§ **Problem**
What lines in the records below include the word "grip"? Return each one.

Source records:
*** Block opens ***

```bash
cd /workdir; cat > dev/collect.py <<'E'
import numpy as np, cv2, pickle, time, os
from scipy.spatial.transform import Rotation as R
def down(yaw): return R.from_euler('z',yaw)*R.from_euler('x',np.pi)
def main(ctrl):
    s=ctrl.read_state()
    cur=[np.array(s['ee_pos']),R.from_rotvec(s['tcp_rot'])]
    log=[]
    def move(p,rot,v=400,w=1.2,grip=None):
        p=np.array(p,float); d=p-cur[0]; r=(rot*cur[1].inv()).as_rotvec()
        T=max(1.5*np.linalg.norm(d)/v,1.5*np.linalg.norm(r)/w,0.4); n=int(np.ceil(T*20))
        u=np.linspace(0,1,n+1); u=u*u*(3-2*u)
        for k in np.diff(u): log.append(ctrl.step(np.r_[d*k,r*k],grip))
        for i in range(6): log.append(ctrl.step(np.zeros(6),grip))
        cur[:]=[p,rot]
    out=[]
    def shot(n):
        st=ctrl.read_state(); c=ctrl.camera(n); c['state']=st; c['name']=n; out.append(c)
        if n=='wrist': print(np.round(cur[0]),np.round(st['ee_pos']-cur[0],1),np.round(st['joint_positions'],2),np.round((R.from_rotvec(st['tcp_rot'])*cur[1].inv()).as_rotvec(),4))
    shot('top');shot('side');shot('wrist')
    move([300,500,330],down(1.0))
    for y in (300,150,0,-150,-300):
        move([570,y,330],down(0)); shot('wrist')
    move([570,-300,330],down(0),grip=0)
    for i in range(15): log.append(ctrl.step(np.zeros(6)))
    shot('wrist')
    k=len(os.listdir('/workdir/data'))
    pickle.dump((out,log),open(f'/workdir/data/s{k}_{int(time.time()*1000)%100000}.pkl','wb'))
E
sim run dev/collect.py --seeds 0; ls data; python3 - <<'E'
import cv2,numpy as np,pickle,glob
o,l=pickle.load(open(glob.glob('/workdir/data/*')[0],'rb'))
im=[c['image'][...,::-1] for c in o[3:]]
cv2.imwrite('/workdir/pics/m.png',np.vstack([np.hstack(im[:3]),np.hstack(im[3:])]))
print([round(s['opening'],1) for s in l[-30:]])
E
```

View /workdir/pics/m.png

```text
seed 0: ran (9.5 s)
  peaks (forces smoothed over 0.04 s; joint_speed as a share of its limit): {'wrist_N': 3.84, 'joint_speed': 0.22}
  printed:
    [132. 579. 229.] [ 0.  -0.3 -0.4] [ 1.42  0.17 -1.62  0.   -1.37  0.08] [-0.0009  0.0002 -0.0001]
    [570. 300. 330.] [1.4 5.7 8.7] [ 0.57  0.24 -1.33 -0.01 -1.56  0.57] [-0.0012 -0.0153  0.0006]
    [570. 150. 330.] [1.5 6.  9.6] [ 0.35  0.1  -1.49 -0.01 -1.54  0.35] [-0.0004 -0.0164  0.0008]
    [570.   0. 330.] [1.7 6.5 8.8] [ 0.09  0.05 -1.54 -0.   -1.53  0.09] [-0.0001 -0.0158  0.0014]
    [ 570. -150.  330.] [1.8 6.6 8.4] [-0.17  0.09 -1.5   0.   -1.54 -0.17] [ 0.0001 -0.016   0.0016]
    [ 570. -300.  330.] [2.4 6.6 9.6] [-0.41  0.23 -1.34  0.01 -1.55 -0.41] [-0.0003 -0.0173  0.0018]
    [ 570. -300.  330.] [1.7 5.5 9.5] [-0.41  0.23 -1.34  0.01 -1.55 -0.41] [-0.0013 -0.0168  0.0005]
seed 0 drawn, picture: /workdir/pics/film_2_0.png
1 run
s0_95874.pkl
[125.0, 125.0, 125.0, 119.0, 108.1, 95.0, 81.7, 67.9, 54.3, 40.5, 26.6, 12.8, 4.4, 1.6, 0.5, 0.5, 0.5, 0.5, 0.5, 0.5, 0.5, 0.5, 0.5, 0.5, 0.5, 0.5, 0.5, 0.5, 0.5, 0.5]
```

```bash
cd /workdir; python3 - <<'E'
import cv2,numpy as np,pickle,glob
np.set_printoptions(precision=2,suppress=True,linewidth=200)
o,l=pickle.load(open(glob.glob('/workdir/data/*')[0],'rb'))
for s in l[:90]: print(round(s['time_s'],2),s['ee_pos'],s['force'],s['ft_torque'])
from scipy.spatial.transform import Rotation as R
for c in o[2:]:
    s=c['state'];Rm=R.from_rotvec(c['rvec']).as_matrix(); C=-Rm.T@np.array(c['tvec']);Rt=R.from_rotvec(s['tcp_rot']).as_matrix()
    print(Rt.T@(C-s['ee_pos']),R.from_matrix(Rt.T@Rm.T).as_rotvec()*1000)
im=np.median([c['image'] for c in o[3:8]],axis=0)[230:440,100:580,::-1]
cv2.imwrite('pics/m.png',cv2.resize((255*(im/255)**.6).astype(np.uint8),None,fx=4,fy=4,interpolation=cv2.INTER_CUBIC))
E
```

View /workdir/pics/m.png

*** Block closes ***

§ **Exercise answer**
    def move(p,rot,v=400,w=1.2,grip=None):
        for k in np.diff(u): log.append(ctrl.step(np.r_[d*k,r*k],grip))
        for i in range(6): log.append(ctrl.step(np.zeros(6),grip))
    move([570,-300,330],down(0),grip=0)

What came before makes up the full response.